Archer King (February 27, 1917, New York City, New York – July 19, 2012, New York City) was an American theatrical agent, producer and actor.

King acted in the Broadway productions Summer Night and Stop Press in 1939. These were followed by service in World War II. After the war, he returned to the theatre and produced a number of Broadway plays, including Two Blind Mice by Sam Spewack and Miracle in the Mountains by Ferenc Molnár. In 1951, he was hired as head of talent at CBS. In 1952, he became an agent with the Louis Shurr Agency.

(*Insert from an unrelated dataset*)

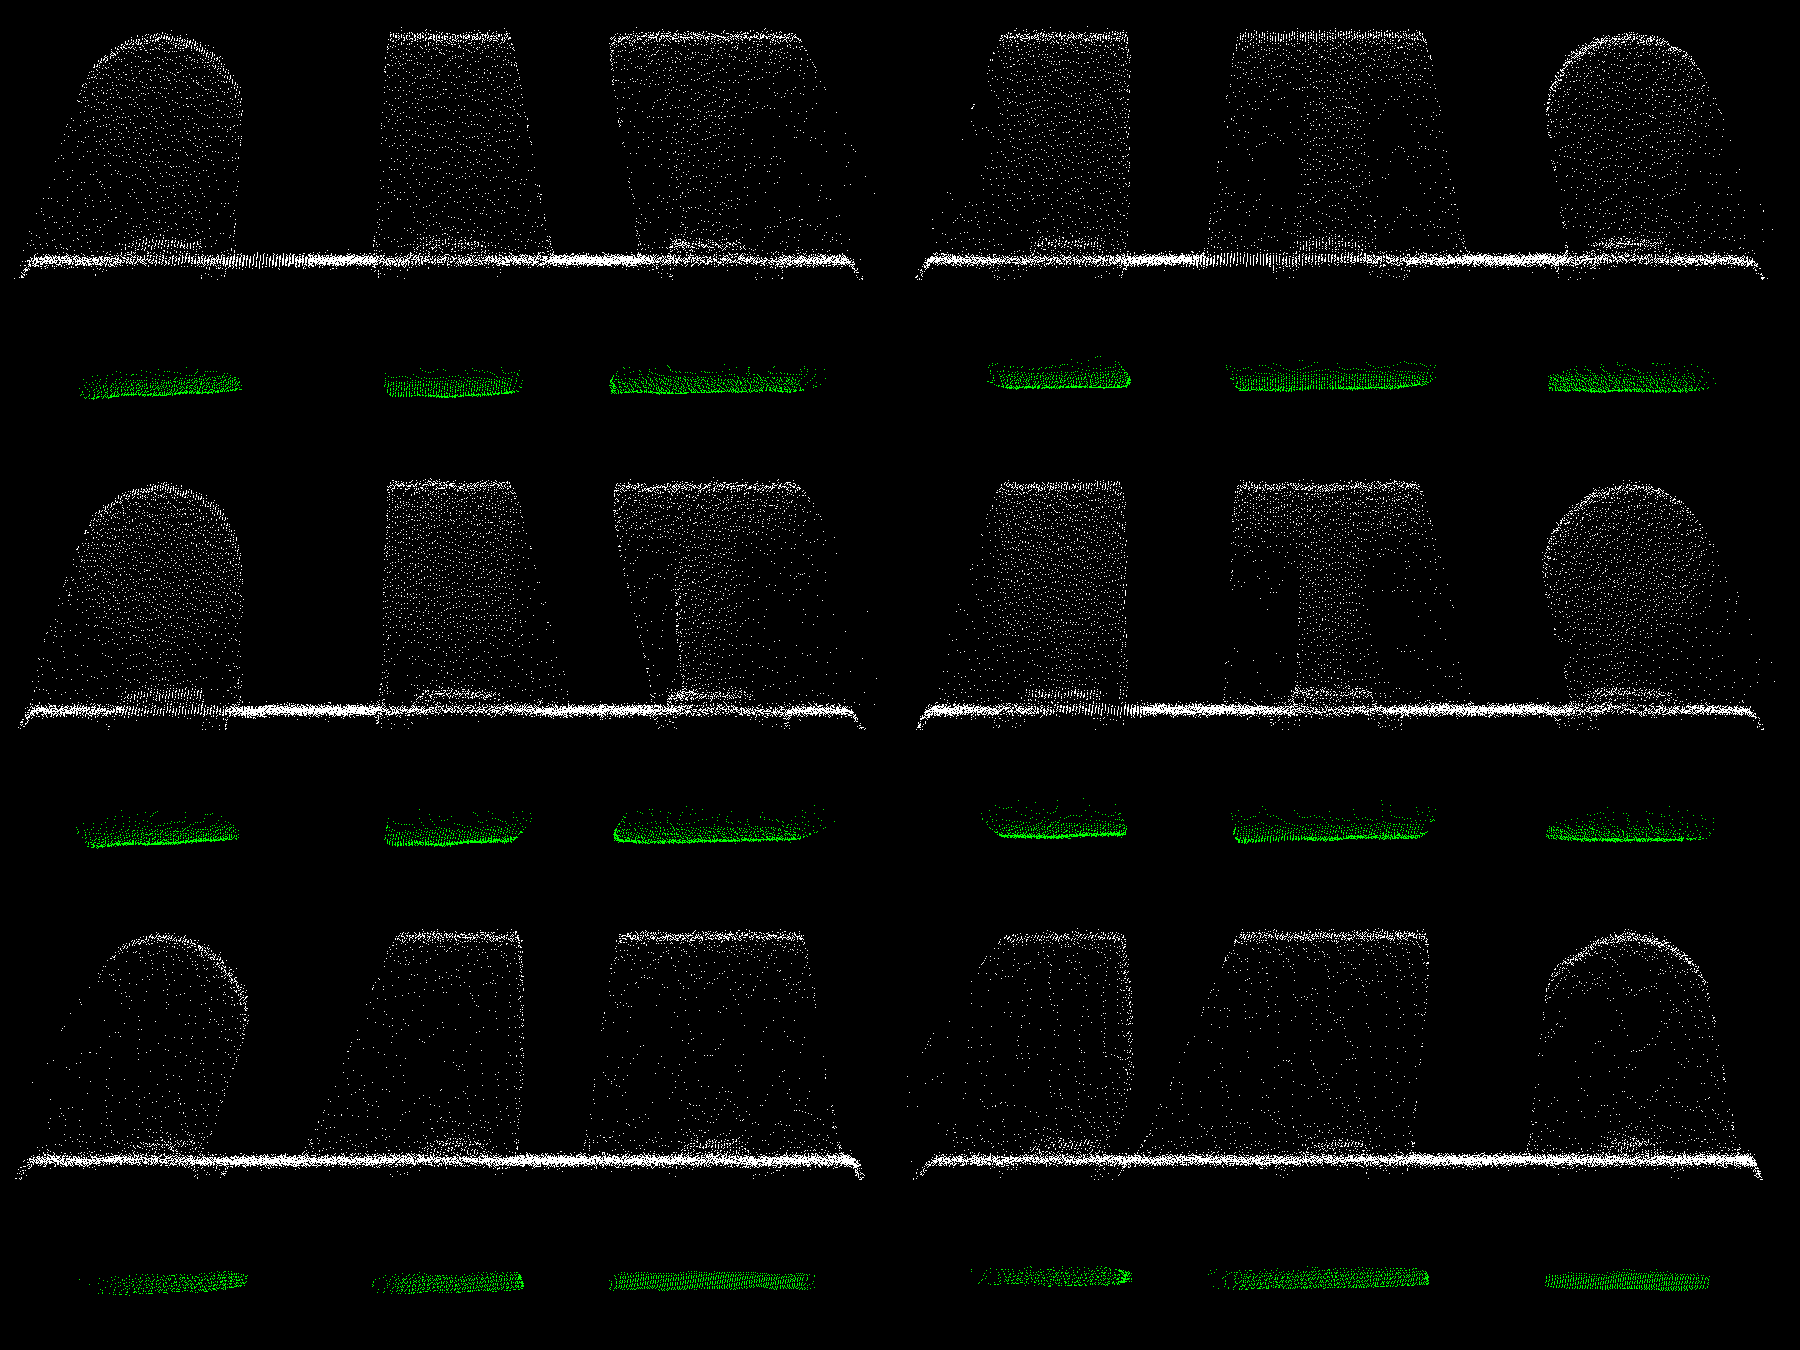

King started his own agency in 1957. He is credited with discovering James Dean, Jason Robards, Jack Warden, Martin Sheen, Paul Mazursky, Elizabeth Montgomery, Tommy Tune and Ron Howard. He has represented clients such as John Cassavetes, Broderick Crawford, Bette Midler, Dorothy Malone, Alexis Smith and Tommy Tune.

In 1963, Archer King Ltd, under Kanawha Films Ltd., acquired and distributed a number of foreign films, including Roman Polanski's Knife in the Water and Volker Schlondorff's Young Torless. Both films were nominated for Academy Awards.

From 1979 to 1986, while retaining his agents' franchise, he became the head of production of the Theater-to-Television' Division of RKO Pictures. There he acquired and produced Sweeney Todd starring Angela Lansbury, which won an Ace Award for Best Production, The Gin Game, starring Hume Cronyn and Jessica Tandy, I Do! I Do! starring Lee Remick and Hal Linden, and Lena Horne's one-woman show Lena Horne: The Lady and Her Music.